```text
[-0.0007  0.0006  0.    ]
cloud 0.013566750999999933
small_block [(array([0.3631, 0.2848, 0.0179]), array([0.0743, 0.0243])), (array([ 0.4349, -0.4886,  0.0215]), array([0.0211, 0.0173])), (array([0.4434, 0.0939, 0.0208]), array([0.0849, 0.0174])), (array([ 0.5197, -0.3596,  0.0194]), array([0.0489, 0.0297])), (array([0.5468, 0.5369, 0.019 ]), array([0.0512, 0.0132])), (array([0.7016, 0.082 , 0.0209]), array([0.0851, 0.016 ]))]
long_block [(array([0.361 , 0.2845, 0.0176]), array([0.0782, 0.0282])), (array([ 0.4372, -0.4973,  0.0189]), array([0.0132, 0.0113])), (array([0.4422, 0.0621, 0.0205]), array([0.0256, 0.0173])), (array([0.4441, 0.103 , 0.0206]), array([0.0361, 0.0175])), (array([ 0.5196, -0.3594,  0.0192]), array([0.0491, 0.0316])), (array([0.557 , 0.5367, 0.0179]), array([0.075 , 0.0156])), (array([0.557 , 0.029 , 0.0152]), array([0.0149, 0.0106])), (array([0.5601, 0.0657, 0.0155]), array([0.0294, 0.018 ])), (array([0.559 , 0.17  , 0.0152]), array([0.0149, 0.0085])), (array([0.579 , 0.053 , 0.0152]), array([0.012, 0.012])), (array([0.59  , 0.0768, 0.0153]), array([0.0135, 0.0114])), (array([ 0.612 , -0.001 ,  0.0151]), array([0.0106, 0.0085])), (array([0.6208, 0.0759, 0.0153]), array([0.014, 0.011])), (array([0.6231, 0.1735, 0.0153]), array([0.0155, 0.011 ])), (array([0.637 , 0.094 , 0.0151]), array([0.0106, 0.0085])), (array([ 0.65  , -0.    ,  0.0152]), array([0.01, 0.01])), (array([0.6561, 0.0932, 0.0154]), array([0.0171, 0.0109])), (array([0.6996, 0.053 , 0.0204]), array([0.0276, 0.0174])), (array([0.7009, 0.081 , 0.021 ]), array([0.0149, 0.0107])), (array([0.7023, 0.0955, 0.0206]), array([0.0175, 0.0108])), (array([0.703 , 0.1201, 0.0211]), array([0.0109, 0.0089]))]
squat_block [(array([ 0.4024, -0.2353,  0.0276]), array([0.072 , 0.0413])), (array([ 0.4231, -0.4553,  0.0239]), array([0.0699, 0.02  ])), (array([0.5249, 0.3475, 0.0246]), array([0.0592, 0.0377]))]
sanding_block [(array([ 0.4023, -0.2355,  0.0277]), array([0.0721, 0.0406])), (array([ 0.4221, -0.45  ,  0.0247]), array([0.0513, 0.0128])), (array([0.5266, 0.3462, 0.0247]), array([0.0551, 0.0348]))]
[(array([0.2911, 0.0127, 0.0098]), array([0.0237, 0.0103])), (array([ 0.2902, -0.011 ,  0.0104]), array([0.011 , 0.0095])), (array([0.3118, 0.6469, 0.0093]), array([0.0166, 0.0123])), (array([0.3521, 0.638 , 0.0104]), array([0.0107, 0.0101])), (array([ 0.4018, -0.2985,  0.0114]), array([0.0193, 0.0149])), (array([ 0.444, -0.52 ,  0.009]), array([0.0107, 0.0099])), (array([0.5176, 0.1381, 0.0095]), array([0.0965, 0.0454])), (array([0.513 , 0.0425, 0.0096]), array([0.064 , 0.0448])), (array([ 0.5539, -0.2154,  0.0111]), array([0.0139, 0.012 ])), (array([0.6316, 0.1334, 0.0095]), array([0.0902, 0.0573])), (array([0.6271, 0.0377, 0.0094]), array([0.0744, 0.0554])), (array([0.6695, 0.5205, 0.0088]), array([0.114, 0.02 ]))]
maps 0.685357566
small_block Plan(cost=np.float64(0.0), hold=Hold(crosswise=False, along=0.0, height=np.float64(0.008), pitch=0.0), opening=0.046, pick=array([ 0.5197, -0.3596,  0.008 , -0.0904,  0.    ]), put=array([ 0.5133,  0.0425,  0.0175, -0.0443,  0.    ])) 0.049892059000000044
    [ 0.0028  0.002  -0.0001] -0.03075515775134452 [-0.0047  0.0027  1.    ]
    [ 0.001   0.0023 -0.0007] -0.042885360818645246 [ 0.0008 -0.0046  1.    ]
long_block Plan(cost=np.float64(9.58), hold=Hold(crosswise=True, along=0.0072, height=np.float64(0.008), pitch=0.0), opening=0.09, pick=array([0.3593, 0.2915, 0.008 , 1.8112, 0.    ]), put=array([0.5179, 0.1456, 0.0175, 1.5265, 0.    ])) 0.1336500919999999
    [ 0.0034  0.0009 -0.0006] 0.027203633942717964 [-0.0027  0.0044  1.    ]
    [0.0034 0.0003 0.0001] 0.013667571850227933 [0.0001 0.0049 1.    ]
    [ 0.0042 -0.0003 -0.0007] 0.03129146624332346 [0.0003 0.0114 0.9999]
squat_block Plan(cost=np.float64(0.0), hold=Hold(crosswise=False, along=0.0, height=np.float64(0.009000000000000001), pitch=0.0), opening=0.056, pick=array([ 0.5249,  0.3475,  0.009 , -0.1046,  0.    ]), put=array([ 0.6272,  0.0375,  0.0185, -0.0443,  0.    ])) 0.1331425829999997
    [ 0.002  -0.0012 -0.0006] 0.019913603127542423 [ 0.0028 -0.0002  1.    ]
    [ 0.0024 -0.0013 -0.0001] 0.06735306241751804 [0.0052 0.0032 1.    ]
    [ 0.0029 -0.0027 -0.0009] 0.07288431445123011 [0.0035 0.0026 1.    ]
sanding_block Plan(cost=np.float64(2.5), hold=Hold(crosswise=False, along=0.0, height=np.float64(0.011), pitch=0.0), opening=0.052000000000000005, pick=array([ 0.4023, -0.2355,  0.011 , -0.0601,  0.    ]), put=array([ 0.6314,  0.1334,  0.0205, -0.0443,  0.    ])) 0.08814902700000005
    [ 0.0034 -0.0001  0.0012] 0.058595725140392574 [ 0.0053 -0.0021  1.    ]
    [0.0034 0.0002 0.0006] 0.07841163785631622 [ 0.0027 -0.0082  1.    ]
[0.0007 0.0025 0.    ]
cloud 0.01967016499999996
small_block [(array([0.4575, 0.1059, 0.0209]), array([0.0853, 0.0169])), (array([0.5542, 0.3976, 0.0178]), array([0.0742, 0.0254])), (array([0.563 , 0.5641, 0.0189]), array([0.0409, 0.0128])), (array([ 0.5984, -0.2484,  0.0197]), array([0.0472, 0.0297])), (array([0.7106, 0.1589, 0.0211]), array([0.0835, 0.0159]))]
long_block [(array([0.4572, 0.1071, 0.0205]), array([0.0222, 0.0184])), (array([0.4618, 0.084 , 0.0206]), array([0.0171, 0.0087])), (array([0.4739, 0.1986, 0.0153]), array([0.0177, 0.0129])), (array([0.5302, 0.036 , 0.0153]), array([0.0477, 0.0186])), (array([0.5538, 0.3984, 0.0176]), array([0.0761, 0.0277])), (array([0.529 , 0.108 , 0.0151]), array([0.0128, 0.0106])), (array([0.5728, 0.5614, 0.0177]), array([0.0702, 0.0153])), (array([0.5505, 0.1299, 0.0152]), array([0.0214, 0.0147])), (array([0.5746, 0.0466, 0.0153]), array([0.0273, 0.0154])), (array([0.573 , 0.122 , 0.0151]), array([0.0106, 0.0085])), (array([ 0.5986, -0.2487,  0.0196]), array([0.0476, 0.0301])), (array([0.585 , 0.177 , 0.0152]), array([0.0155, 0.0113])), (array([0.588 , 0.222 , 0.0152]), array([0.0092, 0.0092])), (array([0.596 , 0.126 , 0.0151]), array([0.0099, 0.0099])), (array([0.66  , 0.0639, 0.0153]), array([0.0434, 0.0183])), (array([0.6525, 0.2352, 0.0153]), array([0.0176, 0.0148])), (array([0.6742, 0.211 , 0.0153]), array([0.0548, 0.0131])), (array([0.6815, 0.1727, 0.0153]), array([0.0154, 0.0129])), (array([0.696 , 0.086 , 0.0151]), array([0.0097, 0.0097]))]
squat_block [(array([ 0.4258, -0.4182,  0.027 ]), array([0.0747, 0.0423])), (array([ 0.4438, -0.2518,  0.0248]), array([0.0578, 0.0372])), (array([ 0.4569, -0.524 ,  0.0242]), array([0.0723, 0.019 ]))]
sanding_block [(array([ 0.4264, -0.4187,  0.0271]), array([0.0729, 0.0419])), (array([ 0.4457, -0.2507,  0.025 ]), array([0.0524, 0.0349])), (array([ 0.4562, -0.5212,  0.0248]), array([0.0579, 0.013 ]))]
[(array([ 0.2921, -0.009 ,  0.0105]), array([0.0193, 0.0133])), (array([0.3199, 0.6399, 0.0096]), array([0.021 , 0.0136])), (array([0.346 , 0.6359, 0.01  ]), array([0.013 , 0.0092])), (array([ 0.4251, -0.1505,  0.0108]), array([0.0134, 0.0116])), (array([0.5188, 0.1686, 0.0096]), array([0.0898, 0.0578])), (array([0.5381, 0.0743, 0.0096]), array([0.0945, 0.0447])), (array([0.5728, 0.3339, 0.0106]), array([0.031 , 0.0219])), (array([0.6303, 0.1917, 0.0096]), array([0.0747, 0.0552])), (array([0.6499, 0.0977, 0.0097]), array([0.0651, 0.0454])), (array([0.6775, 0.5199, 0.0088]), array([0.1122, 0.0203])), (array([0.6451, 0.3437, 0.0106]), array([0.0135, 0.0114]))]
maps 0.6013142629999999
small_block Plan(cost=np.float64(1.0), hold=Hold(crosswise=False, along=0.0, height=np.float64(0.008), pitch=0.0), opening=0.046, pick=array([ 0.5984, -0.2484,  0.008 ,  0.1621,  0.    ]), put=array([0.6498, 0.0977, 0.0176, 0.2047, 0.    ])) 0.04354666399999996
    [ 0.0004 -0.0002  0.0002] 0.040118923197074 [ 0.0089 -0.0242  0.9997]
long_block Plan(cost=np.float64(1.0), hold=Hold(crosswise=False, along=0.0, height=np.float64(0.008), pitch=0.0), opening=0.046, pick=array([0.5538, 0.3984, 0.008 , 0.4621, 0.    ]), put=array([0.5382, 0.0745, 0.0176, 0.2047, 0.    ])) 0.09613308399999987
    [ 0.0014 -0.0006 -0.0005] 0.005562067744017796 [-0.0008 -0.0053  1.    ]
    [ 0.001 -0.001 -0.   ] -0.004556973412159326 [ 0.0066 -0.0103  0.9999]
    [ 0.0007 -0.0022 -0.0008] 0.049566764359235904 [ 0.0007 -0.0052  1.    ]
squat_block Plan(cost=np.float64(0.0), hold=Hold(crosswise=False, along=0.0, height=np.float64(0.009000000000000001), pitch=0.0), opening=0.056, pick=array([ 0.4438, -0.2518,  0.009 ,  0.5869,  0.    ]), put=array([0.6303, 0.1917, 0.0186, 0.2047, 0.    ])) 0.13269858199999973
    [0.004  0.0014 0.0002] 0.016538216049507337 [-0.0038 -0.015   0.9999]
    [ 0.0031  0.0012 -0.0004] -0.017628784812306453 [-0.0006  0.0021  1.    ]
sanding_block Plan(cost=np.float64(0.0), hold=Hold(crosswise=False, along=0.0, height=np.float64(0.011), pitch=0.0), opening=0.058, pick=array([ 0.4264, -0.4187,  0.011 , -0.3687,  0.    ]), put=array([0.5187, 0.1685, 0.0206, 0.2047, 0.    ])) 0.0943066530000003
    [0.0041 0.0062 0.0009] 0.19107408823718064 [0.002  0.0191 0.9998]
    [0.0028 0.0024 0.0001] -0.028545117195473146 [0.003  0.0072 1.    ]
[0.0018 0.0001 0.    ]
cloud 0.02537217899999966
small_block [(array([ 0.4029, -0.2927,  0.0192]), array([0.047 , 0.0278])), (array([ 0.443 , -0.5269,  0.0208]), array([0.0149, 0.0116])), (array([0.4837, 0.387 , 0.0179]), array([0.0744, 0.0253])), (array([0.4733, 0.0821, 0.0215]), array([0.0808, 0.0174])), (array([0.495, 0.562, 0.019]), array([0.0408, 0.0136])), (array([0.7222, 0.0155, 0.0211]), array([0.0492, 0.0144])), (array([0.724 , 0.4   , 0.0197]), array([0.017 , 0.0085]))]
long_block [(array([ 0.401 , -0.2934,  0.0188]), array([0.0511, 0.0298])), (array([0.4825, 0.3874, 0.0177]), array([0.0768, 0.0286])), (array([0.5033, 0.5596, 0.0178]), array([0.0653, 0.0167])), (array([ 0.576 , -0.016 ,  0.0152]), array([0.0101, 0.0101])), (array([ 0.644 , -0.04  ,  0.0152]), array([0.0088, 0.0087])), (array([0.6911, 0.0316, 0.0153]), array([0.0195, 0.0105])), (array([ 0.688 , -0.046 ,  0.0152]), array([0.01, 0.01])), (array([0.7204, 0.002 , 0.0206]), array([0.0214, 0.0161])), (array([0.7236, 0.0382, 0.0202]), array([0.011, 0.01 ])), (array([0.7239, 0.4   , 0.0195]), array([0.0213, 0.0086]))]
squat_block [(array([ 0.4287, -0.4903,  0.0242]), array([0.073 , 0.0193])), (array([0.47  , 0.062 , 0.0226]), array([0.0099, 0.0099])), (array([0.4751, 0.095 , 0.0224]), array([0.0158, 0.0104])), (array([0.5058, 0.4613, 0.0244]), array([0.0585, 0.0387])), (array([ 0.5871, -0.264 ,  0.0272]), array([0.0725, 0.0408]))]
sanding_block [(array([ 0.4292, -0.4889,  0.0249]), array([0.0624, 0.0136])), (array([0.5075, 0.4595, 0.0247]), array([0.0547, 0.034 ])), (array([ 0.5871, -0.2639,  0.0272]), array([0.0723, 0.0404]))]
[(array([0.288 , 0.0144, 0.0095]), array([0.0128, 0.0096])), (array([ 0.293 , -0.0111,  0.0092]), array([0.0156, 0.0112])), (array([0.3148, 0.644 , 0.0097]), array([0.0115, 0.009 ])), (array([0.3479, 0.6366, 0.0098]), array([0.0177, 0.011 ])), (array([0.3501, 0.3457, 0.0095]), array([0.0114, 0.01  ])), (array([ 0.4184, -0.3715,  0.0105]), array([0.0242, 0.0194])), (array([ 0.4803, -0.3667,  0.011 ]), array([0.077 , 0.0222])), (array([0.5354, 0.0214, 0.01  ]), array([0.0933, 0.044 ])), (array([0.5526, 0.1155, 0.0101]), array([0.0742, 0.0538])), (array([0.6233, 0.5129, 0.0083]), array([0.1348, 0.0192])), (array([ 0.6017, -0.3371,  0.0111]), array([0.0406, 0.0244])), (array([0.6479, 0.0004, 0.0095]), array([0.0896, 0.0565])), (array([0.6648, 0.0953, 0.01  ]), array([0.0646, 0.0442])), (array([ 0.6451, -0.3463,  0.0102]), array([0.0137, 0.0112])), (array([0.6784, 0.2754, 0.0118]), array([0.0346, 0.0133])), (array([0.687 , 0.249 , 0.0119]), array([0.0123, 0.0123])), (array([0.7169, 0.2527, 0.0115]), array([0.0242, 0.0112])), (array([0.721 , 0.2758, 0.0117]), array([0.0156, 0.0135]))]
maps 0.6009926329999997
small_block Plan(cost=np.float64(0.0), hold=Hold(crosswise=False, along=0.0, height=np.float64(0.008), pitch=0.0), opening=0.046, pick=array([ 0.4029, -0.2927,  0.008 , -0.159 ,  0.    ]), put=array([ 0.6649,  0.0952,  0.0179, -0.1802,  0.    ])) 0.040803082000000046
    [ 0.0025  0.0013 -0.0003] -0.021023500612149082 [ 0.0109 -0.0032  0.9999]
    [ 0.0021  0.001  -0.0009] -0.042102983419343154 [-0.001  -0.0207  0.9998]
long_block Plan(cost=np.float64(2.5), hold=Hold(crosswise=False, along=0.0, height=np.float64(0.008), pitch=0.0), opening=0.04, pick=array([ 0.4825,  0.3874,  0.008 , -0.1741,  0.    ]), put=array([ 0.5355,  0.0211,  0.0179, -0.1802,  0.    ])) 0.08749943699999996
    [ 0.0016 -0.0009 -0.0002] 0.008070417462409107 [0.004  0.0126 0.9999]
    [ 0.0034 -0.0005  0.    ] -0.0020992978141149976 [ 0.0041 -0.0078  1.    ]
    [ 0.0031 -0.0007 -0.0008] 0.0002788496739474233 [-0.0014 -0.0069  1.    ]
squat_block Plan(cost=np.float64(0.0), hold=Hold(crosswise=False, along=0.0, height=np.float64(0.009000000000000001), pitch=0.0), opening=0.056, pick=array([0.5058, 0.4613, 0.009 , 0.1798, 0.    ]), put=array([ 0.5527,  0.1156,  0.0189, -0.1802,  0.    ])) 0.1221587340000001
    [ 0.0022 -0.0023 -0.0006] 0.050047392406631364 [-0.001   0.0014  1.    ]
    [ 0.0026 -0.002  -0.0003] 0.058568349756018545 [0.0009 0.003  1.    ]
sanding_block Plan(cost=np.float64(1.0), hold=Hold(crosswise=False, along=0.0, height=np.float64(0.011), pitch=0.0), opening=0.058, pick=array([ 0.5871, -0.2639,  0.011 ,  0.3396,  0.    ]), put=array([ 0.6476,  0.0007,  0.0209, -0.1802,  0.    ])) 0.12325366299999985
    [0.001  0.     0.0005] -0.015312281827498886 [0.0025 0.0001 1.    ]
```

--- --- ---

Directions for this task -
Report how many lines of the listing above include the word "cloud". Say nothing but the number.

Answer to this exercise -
3